This is an **unofficial** client and is not affiliated with the MOUNTS project. The information
presented within the MOUNTS website is provided "as is" and users bear all responsibility and
liability for their use of data and images, and for any indirect, incidental or consequential
damages arising out of any use of, or inability to use, the data.

## Table of Contents

- [Requirements](#requirements)
- [Installation](#installation)
- [Quick Start](#quick-start)
- [Command-line interface](#command-line-interface)
- [Dashboard](#dashboard)
- [About the project](#about-the-project)
- [Publications](#publications)
- [Credits & Acknowledgements](#credits--acknowledgements)
- [Use of the data](#use-of-the-data)
- [API Reference](#api-reference)
    - [`MountsProject`](#mountsprojectfilter_values01-output_dirnone-overwritefalse-verbosefalse)
    - [Utility functions](#utility-functions)
    - [Logging helpers](#logging-helpers)

## Requirements

- **Python** `>=3.11`
- **uv** — Python package
  manager ([installation guide](https://docs.astral.sh/uv/getting-started/installation/))

## Installation

Install from PyPI:

```bash
uv add mounts-project
```

Or install the latest from GitHub:

```bash
uv add git+https://github.com/martanto/mounts-project
```

Or, to work on the source:

```bash
git clone https://github.com/martanto/mounts-project
cd mounts-project
uv sync
```

## Quick Start

Minimal example (see [`main.py`](main.py)):

```python
from mounts_project import MountsProject


def main():
    mounts = MountsProject(verbose=True)

    # Scrape every volcano in the built-in catalog
    mounts.extract()

    # Access the per-volcano DataFrames
    data = mounts.data

    # Export to ./output/xlsx/<volcano>.xlsx + ./output/all-volcanoes.xlsx
    mounts.save(filetype="xlsx")


if __name__ == "__main__":
    main()
```

Run it:

```bash
uv run python main.py
```

The full pipeline is chainable:

```python
MountsProject(verbose=True).extract().save(filetype="csv")
```

Outputs land under `./output/`:

```
output/
├── all-volcanoes.csv
├── csv/
│   ├── lewotobi-laki-laki.csv
│   ├── marapi.csv
│   └── ...
└── json/                # cached raw scrape; reused on subsequent runs
    ├── lewotobi-laki-laki-264180.json
    └── ...
```

To monitor your own list of volcanoes instead of the built-in Indonesian catalog, pass them to
`extract()`:

```python
volcanoes = [
    {"name": "Etna", "code": "211060"},
    {"name": "Stromboli", "code": "211040"},
]
MountsProject().extract(volcanoes=volcanoes).save()
```

## Command-line interface

Installing the package registers a `mounts` console script:

```bash
uv run mounts --help
uv run mounts save --help
```

### `mounts save`

Extract every volcano in the default catalog and write the result.

```bash
uv run mounts save --type csv                       # → ./output/csv/*.csv + all-volcanoes.csv
uv run mounts save --type xlsx --output-dir data    # → ./data/xlsx/*.xlsx + all-volcanoes.xlsx
uv run mounts save --overwrite -v                   # force re-fetch + verbose logs
```

| Option         | Default    | Description                                        |
|----------------|------------|----------------------------------------------------|
| `--type`       | `csv`      | Output format (`csv` or `xlsx`).                   |
| `--output-dir` | `./output` | Override the output directory.                     |
| `--overwrite`  | off        | Re-fetch from MOUNTS even when cached JSON exists. |
| `--verbose`    | off        | Emit per-volcano info logs during extraction.      |

### `mounts dashboard`

Launch the Streamlit dashboard.
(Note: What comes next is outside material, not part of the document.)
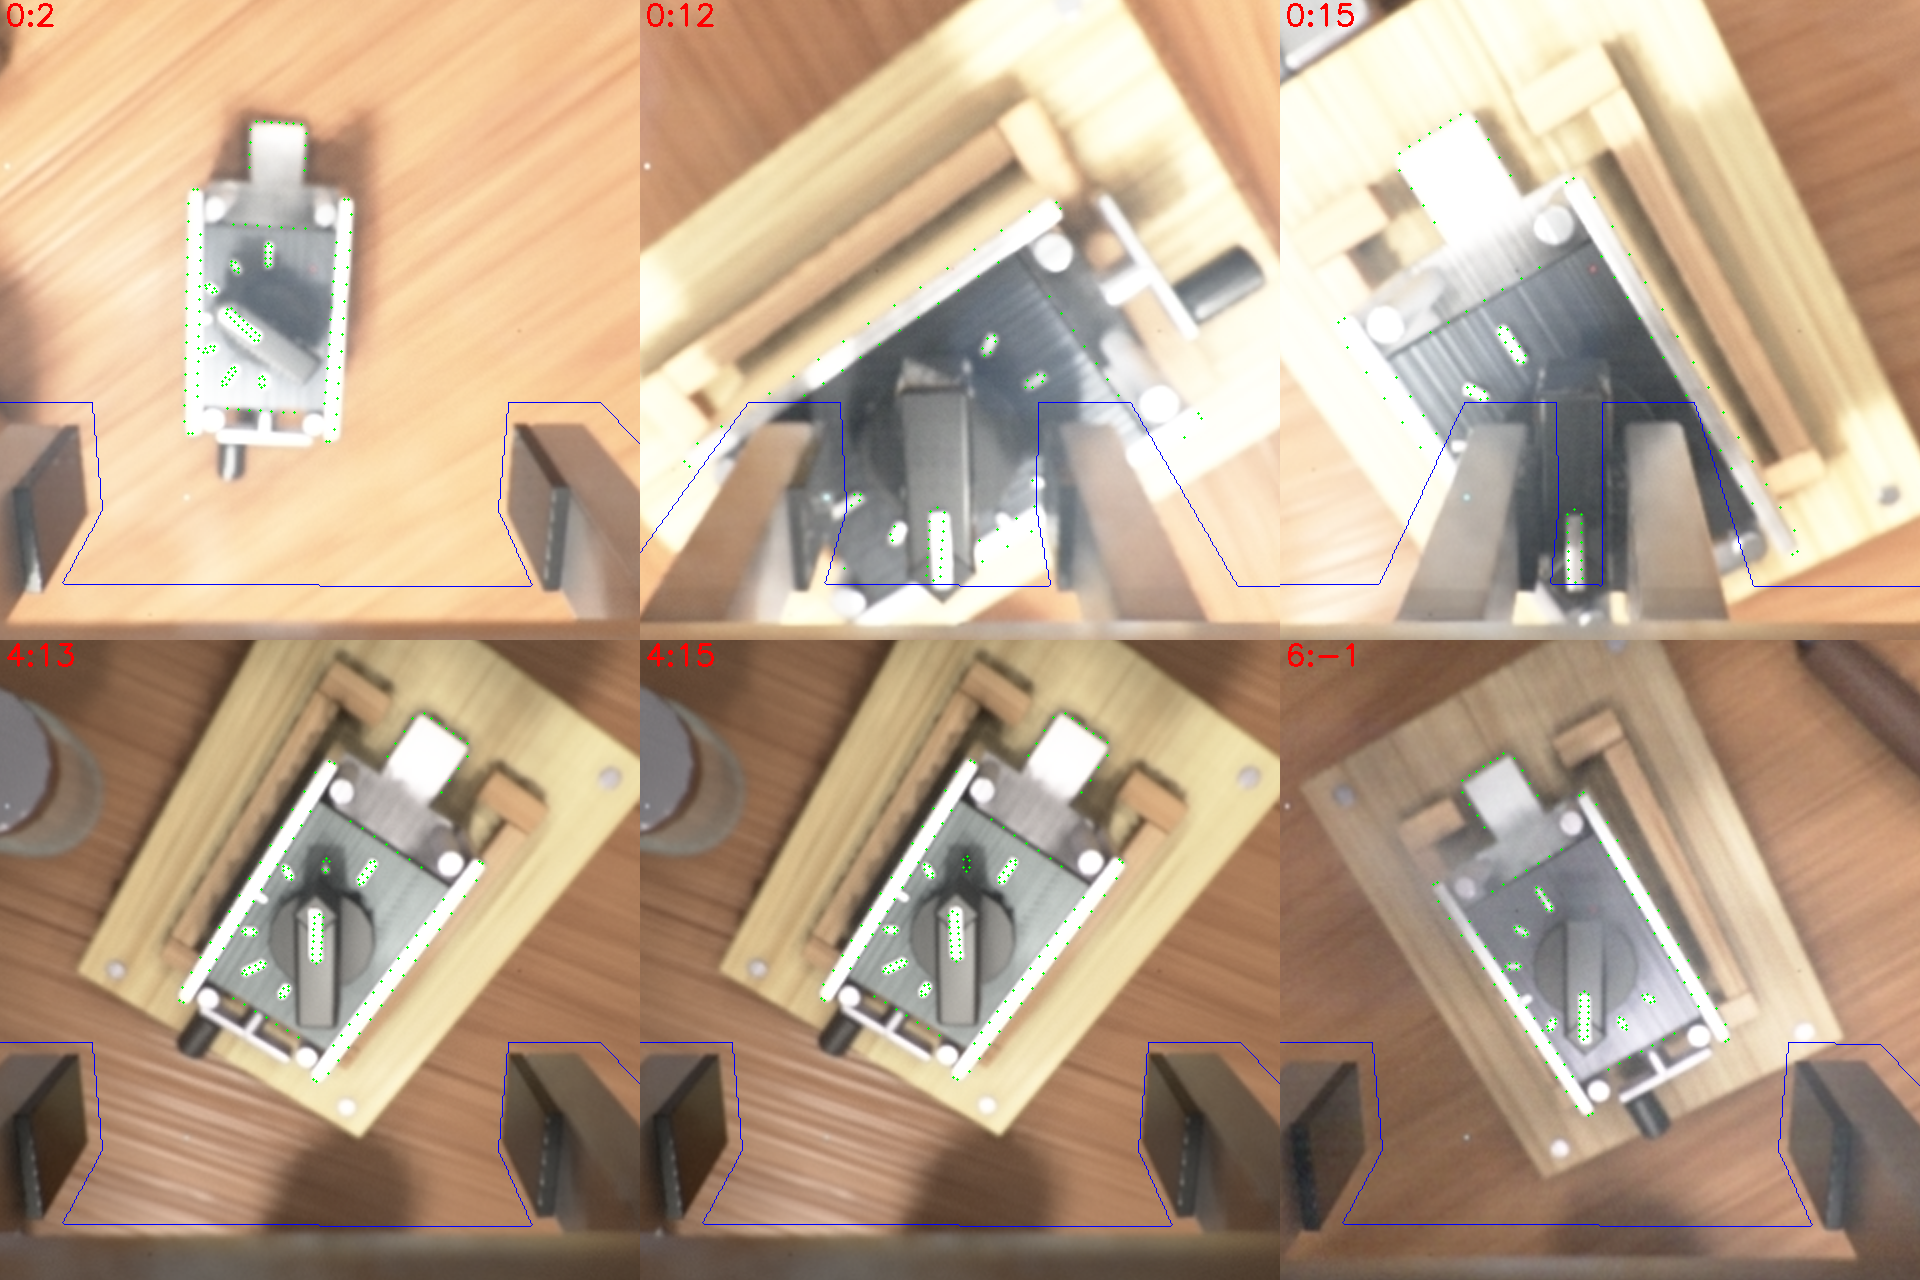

Any extra arguments are forwarded to
`streamlit run`:

```bash
uv run mounts dashboard
uv run mounts dashboard --server.port 9000 --server.headless true
```

## Dashboard

`mounts dashboard` opens a Streamlit app that groups the extracted data by
volcano and by data type (SO2 / Thermal). Install the extras first:

```bash
uv sync --extra dashboard
uv run mounts dashboard
```

The dashboard reads `output/all-volcanoes.csv` from the current working
directory. If it does not exist yet, click **Refresh data** in the sidebar
or run `uv run mounts save --type csv` once to populate it.

## About the project

MOUNTS is a project conceptualized and led by Sébastien Valade since April 2017. Its aim is
to develop an operational monitoring system for volcanoes worldwide using satellite imagery.
It currently focuses on processing of Sentinel-1 (SAR), Sentinel-2 (SWIR), and Sentinel-5P (TROPOMI)
data.
Artificial intelligence "plugins" are developed and implemented in the processing chain to assist
monitoring tasks.

The project was from April 2017 to October 2019 funded by GEO.X and carried at TU-Berlin
(Computer Vision & Remote Sensing group, Prof. O. Hellwich) and GFZ
(Physics of Earthquakes and Volcanoes section, Priv. Doz. T. Walter).
Since March 2020, the project is carried at UNAM (Instituto de Geofísica, Mexico City).
The server running both the system and website is however still hosted at CV TU-Berlin,
with the kind agreement of Prof. Hellwich.

MOUNTS is strongly inspired by the operating MIROVA system,
with which tight collaborations are ongoing.

## Publications

### System description and recent eruptive events

- Valade, S., Ley, A., Massimetti, F., D'Hondt, O., Laiolo, M., Coppola, D., Loibl, D., Hellwich,
  O., Walter, T.R., Towards Global Volcano Monitoring Using Multisensor Sentinel Missions and
  Artificial Intelligence: The MOUNTS Monitoring System, *Remote Sens.*, 2019, 11, 1528

### Algorithm used to analyze Sentinel-2 images

- Massimetti, F., Coppola, D., Laiolo, M., Valade, S., Cigolini, C., Ripepe M., Volcanic Hot-Spot
  Detection Using SENTINEL-2: A Comparison with MODIS–MIROVA Thermal Data Series, *Remote Sens.*,
  2020, 12(5), 820

### Algorithm used to filter speckle from Sentinel-1 images

- Davis, T., Jain, V., Ley, A., D'Hondt, O., Valade, S., Hellwich, O., Reference-free despeckling of
  Synthetic-Aperture Radar images using a deep convolutional network, IGARSS 2020

### Algorithms developed to improve analysis of Sentinel-5P images

- Markus, B., Valade, S., Wöllhaf, M., Hellwich, O., Automatic retrieval of volcanic SO2 emission
  source from TROPOMI products, *Front. Earth Sci.*, 2023, 10

### Volcanological studies using data and analysis from MOUNTS (selection)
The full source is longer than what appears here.